Village in Leicestershire, England

Blackfordby is a village in the civil parish of Ashby-de-la-Zouch, in the North West Leicestershire district, in the northwesternmost corner of Leicestershire, England. It is about 2 mi to the northwest of Ashby-de-la-Zouch and 2 mi southeast of Swadlincote. On some early maps, such as one dated 1587, the village is shown as "Blaugherby", hence the local name of "Blofferby".
The village is dominated by the Church of St Margaret of Antioch, Blackfordby, erected in 1858 on the site of an earlier Anglican Chapel which was attached to the St Helen's Church, Ashby-de-la-Zouch. The church stands in an elevated position next to the village school, and is built in the early English style. The church has a nave and chancel, with a tower surmounted by a broach spire and, for the greater part of the work, constructed from local sandstone which has become blackened due to the effects of air pollution.

Until recent years there were several 16th & 17th century thatched cottages in and around the village, but now only two remain, one on Main Street, and one behind the "Rec". Both are now protected buildings.

For many years the population remained at about 500, mainly agricultural workers, until the advent of the "Pits & Pipeworks". It is still a fairly quiet, rural village, although the population has greatly expanded in recent years.
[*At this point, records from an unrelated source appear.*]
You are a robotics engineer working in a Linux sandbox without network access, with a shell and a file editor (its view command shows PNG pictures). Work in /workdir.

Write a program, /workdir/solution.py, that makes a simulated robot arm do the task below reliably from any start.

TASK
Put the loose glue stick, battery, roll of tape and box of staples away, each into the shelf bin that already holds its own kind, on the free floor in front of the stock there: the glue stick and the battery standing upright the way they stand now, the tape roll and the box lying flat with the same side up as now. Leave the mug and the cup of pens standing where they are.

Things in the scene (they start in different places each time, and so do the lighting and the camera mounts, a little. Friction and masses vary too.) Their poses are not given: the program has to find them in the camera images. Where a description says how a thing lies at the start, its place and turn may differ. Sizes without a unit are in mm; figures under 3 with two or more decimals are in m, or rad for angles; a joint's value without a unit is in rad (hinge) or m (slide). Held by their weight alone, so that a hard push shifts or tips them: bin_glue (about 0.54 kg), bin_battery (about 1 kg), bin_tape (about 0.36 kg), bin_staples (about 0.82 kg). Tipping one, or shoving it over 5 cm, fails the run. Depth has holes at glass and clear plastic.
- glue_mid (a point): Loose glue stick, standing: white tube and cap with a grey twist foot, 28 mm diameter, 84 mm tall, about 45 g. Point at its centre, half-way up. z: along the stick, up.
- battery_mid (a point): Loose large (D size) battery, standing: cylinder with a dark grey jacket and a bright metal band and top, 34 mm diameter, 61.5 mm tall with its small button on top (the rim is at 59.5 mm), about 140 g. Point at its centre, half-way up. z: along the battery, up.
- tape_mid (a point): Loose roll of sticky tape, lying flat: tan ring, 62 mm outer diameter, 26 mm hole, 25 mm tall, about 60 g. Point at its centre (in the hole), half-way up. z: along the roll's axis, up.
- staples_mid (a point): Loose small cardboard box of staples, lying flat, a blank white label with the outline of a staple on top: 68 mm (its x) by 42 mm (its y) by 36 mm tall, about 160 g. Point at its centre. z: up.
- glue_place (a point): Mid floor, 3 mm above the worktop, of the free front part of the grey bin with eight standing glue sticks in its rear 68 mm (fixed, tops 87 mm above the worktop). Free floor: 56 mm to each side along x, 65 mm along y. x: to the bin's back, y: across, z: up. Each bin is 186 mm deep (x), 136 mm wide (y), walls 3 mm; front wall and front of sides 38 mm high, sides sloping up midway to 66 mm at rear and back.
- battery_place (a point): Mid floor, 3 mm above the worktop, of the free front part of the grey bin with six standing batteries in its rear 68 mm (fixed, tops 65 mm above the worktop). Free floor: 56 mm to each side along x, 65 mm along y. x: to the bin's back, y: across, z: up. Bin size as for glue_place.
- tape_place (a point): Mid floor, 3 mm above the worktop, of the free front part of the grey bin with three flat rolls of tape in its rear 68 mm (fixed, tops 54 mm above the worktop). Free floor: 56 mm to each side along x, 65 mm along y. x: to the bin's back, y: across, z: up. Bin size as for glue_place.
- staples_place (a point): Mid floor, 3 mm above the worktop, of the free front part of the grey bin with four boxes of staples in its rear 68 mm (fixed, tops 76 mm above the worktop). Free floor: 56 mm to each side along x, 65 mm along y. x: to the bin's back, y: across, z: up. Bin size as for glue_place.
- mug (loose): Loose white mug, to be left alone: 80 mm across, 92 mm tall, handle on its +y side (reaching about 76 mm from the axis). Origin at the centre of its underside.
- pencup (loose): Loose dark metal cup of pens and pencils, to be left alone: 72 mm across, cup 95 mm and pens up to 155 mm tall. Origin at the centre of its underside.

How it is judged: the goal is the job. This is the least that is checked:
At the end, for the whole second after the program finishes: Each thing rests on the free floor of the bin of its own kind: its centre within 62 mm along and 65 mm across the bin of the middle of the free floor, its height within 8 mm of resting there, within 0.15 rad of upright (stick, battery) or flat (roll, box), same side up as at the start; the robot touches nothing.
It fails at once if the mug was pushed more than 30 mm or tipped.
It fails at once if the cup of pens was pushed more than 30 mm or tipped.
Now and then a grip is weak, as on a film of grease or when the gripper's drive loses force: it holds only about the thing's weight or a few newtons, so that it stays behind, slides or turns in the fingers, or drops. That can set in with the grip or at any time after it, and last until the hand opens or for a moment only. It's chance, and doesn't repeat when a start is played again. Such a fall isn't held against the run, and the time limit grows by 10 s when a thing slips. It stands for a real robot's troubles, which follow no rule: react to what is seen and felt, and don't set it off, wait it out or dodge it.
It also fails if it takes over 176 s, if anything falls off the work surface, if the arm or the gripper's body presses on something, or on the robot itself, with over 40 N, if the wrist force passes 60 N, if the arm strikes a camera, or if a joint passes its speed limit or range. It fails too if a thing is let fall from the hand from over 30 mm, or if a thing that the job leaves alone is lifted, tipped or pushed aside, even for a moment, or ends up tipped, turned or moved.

Council houses were built in 1948 and 1950, but the biggest changes have been brought about by private development. The village school still survives and has been extended to allow children to continue their education there until they are eleven years old. There were two pubs, The Black Lion and The Blue Bell, but no shops or Post Office. Now only one pub remains. The Black Lion.

== History ==
In 1866 Blackfordby became a parish in its own right, on 1 April 1936 the parish was abolished and merged with Ashby de la Zouch, part also went to Ashby Woulds. In 1931 the parish had a population of 705.

==Toponymy==
The village's name means 'farm/settlement with a dark-coloured ford'.

==History==
Charles Abney Hastings of Willesley Hall died on 30 July 1858, aged 66. By a deed of settlement, executed about 1846, the Blackfordby and Packington estates of Sir Charles passed to the Marquis of Hastings, who was Henry Rawdon-Hastings.